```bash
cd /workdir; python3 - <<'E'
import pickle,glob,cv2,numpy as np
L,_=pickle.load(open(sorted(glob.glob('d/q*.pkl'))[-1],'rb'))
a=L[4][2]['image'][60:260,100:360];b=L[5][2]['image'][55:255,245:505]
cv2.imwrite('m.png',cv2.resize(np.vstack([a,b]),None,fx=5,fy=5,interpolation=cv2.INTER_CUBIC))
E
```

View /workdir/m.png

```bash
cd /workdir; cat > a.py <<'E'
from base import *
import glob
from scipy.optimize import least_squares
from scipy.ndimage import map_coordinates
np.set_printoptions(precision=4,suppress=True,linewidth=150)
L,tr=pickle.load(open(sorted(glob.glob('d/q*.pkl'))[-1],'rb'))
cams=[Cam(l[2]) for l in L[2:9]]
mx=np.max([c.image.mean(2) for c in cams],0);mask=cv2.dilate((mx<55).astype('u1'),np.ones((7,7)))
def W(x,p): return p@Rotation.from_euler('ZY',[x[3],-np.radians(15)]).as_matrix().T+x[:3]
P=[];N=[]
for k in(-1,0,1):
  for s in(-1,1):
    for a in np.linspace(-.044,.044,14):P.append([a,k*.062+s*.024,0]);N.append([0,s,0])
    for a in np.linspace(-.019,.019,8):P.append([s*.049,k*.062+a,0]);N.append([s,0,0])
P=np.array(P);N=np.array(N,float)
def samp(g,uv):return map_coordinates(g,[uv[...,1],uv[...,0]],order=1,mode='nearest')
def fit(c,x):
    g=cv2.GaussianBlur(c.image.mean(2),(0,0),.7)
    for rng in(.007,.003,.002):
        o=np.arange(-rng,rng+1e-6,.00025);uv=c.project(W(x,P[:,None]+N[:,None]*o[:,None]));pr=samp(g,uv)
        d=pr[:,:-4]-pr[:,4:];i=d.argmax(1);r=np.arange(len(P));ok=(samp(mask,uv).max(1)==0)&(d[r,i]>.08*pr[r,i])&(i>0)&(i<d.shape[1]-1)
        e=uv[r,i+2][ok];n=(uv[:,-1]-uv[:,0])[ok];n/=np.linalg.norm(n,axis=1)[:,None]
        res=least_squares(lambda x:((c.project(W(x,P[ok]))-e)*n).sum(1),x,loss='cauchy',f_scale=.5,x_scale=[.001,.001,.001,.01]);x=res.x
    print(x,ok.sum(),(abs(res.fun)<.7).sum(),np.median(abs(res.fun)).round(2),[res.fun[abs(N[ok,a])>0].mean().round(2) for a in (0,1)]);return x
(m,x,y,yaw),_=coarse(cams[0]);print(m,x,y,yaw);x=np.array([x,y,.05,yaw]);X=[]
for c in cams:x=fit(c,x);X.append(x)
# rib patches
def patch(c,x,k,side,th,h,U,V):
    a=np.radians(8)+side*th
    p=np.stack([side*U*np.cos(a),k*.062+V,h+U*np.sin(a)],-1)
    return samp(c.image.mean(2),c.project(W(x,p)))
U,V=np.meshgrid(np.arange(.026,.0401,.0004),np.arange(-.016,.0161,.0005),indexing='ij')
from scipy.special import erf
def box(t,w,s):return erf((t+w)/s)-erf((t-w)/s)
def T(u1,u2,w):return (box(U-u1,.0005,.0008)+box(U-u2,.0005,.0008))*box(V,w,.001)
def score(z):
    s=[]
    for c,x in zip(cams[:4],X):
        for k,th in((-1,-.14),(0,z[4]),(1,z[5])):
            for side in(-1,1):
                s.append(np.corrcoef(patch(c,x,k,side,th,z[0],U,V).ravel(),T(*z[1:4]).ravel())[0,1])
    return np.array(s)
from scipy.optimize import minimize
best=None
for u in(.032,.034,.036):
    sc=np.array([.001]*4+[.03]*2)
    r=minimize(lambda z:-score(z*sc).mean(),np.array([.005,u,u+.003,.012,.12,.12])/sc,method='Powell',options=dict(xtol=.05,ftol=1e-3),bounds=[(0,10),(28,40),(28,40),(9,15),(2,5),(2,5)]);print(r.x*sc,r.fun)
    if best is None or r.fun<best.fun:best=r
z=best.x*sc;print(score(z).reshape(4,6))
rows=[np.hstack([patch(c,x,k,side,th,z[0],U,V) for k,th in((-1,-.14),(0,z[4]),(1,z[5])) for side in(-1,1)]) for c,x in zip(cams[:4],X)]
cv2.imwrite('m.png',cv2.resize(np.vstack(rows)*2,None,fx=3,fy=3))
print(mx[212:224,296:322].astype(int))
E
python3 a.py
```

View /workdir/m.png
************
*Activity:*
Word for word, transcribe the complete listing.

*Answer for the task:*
```bash
cd /workdir; python3 - <<'E'
import pickle,glob,cv2,numpy as np
L,_=pickle.load(open(sorted(glob.glob('d/q*.pkl'))[-1],'rb'))
a=L[4][2]['image'][60:260,100:360];b=L[5][2]['image'][55:255,245:505]
cv2.imwrite('m.png',cv2.resize(np.vstack([a,b]),None,fx=5,fy=5,interpolation=cv2.INTER_CUBIC))
E
```

View /workdir/m.png

```bash
cd /workdir; cat > a.py <<'E'
from base import *
import glob
from scipy.optimize import least_squares
from scipy.ndimage import map_coordinates
np.set_printoptions(precision=4,suppress=True,linewidth=150)
L,tr=pickle.load(open(sorted(glob.glob('d/q*.pkl'))[-1],'rb'))
cams=[Cam(l[2]) for l in L[2:9]]
mx=np.max([c.image.mean(2) for c in cams],0);mask=cv2.dilate((mx<55).astype('u1'),np.ones((7,7)))
def W(x,p): return p@Rotation.from_euler('ZY',[x[3],-np.radians(15)]).as_matrix().T+x[:3]
P=[];N=[]
for k in(-1,0,1):
  for s in(-1,1):
    for a in np.linspace(-.044,.044,14):P.append([a,k*.062+s*.024,0]);N.append([0,s,0])
    for a in np.linspace(-.019,.019,8):P.append([s*.049,k*.062+a,0]);N.append([s,0,0])
P=np.array(P);N=np.array(N,float)
def samp(g,uv):return map_coordinates(g,[uv[...,1],uv[...,0]],order=1,mode='nearest')
def fit(c,x):
    g=cv2.GaussianBlur(c.image.mean(2),(0,0),.7)
    for rng in(.007,.003,.002):
        o=np.arange(-rng,rng+1e-6,.00025);uv=c.project(W(x,P[:,None]+N[:,None]*o[:,None]));pr=samp(g,uv)
        d=pr[:,:-4]-pr[:,4:];i=d.argmax(1);r=np.arange(len(P));ok=(samp(mask,uv).max(1)==0)&(d[r,i]>.08*pr[r,i])&(i>0)&(i<d.shape[1]-1)
        e=uv[r,i+2][ok];n=(uv[:,-1]-uv[:,0])[ok];n/=np.linalg.norm(n,axis=1)[:,None]
        res=least_squares(lambda x:((c.project(W(x,P[ok]))-e)*n).sum(1),x,loss='cauchy',f_scale=.5,x_scale=[.001,.001,.001,.01]);x=res.x
    print(x,ok.sum(),(abs(res.fun)<.7).sum(),np.median(abs(res.fun)).round(2),[res.fun[abs(N[ok,a])>0].mean().round(2) for a in (0,1)]);return x
(m,x,y,yaw),_=coarse(cams[0]);print(m,x,y,yaw);x=np.array([x,y,.05,yaw]);X=[]
for c in cams:x=fit(c,x);X.append(x)
# rib patches
def patch(c,x,k,side,th,h,U,V):
    a=np.radians(8)+side*th
    p=np.stack([side*U*np.cos(a),k*.062+V,h+U*np.sin(a)],-1)
    return samp(c.image.mean(2),c.project(W(x,p)))
U,V=np.meshgrid(np.arange(.026,.0401,.0004),np.arange(-.016,.0161,.0005),indexing='ij')
from scipy.special import erf
def box(t,w,s):return erf((t+w)/s)-erf((t-w)/s)
def T(u1,u2,w):return (box(U-u1,.0005,.0008)+box(U-u2,.0005,.0008))*box(V,w,.001)
def score(z):
    s=[]
    for c,x in zip(cams[:4],X):
        for k,th in((-1,-.14),(0,z[4]),(1,z[5])):
            for side in(-1,1):
                s.append(np.corrcoef(patch(c,x,k,side,th,z[0],U,V).ravel(),T(*z[1:4]).ravel())[0,1])
    return np.array(s)
from scipy.optimize import minimize
best=None
for u in(.032,.034,.036):
    sc=np.array([.001]*4+[.03]*2)
    r=minimize(lambda z:-score(z*sc).mean(),np.array([.005,u,u+.003,.012,.12,.12])/sc,method='Powell',options=dict(xtol=.05,ftol=1e-3),bounds=[(0,10),(28,40),(28,40),(9,15),(2,5),(2,5)]);print(r.x*sc,r.fun)
    if best is None or r.fun<best.fun:best=r
z=best.x*sc;print(score(z).reshape(4,6))
rows=[np.hstack([patch(c,x,k,side,th,z[0],U,V) for k,th in((-1,-.14),(0,z[4]),(1,z[5])) for side in(-1,1)]) for c,x in zip(cams[:4],X)]
cv2.imwrite('m.png',cv2.resize(np.vstack(rows)*2,None,fx=3,fy=3))
print(mx[212:224,296:322].astype(int))
E
python3 a.py
```

View /workdir/m.png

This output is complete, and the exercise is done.